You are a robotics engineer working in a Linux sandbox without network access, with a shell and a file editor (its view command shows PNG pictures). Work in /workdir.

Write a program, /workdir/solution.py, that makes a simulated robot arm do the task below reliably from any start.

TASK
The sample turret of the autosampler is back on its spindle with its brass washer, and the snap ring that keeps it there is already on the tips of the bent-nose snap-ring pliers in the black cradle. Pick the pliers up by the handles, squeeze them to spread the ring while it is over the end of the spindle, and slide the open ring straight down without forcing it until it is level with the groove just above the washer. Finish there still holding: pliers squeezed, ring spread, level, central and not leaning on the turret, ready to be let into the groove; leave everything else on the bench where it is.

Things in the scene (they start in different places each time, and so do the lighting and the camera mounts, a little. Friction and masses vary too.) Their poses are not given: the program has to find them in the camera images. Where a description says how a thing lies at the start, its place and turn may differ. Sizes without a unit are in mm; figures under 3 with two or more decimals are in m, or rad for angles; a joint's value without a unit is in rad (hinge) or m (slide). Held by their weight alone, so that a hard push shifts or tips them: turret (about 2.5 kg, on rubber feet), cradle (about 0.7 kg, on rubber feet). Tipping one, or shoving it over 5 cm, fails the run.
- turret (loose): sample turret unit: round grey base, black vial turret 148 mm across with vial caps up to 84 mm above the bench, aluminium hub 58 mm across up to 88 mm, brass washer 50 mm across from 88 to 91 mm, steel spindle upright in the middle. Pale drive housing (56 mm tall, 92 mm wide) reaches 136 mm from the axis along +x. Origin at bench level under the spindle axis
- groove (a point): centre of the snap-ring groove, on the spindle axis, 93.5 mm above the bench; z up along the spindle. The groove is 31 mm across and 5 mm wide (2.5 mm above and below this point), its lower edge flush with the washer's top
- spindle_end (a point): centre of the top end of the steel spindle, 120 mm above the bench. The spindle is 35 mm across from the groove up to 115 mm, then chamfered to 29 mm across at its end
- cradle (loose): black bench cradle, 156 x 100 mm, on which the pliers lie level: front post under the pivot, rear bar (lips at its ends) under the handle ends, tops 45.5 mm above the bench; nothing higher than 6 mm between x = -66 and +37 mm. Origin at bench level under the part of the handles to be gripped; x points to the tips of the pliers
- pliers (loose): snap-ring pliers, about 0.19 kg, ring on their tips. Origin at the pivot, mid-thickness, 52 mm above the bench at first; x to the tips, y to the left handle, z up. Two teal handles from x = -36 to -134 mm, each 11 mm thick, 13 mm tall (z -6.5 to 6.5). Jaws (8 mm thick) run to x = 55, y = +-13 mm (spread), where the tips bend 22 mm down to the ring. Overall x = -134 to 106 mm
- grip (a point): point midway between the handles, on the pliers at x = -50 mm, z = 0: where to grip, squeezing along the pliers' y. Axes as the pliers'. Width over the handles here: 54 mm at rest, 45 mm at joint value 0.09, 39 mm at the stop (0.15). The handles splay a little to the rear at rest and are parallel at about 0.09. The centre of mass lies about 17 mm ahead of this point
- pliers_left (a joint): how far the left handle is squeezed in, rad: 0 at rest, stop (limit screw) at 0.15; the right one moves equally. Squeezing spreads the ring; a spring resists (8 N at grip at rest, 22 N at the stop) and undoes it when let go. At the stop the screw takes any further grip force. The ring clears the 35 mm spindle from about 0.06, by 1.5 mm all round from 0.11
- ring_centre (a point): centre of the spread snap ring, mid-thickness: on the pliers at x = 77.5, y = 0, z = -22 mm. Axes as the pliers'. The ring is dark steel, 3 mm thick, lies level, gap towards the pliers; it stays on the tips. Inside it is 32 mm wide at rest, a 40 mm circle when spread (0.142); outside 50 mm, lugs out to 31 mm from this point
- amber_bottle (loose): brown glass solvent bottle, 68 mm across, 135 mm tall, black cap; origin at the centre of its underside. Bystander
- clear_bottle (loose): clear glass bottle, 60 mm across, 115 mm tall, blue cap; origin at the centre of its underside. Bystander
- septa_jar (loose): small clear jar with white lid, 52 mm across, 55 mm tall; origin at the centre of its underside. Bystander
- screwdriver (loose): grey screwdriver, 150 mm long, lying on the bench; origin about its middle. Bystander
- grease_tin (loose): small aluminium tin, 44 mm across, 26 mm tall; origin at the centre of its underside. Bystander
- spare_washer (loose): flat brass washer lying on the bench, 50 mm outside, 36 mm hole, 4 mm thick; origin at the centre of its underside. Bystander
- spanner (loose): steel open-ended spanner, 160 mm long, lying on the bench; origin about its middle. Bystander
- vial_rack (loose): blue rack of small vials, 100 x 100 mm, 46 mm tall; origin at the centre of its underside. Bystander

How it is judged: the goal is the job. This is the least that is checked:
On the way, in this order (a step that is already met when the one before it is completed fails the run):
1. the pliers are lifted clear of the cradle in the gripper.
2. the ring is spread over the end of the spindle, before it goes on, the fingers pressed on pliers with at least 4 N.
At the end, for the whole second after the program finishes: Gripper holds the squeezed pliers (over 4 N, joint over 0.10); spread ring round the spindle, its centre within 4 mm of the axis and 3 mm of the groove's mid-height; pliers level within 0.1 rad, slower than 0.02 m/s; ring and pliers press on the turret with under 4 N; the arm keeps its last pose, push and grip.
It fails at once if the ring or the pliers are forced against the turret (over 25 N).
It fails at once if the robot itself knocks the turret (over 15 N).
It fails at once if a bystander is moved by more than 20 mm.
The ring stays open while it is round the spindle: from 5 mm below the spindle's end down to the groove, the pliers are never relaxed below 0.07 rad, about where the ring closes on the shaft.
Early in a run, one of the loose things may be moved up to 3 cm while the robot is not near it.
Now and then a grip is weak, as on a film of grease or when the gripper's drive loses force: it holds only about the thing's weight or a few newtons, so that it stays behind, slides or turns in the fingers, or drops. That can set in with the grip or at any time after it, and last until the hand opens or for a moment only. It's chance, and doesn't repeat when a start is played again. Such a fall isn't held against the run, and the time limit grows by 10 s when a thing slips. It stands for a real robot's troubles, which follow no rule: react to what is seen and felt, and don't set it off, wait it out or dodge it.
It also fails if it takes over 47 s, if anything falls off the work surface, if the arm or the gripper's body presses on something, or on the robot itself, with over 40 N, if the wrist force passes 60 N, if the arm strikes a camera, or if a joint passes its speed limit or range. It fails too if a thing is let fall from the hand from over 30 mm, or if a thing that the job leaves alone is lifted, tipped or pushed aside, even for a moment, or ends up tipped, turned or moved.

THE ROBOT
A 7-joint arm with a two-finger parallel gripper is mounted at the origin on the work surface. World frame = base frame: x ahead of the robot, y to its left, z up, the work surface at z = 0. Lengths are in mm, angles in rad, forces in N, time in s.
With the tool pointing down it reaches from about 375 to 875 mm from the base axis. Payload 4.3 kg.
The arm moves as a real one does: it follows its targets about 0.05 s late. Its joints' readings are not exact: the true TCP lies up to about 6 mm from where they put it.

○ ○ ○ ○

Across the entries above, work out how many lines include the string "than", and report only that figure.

3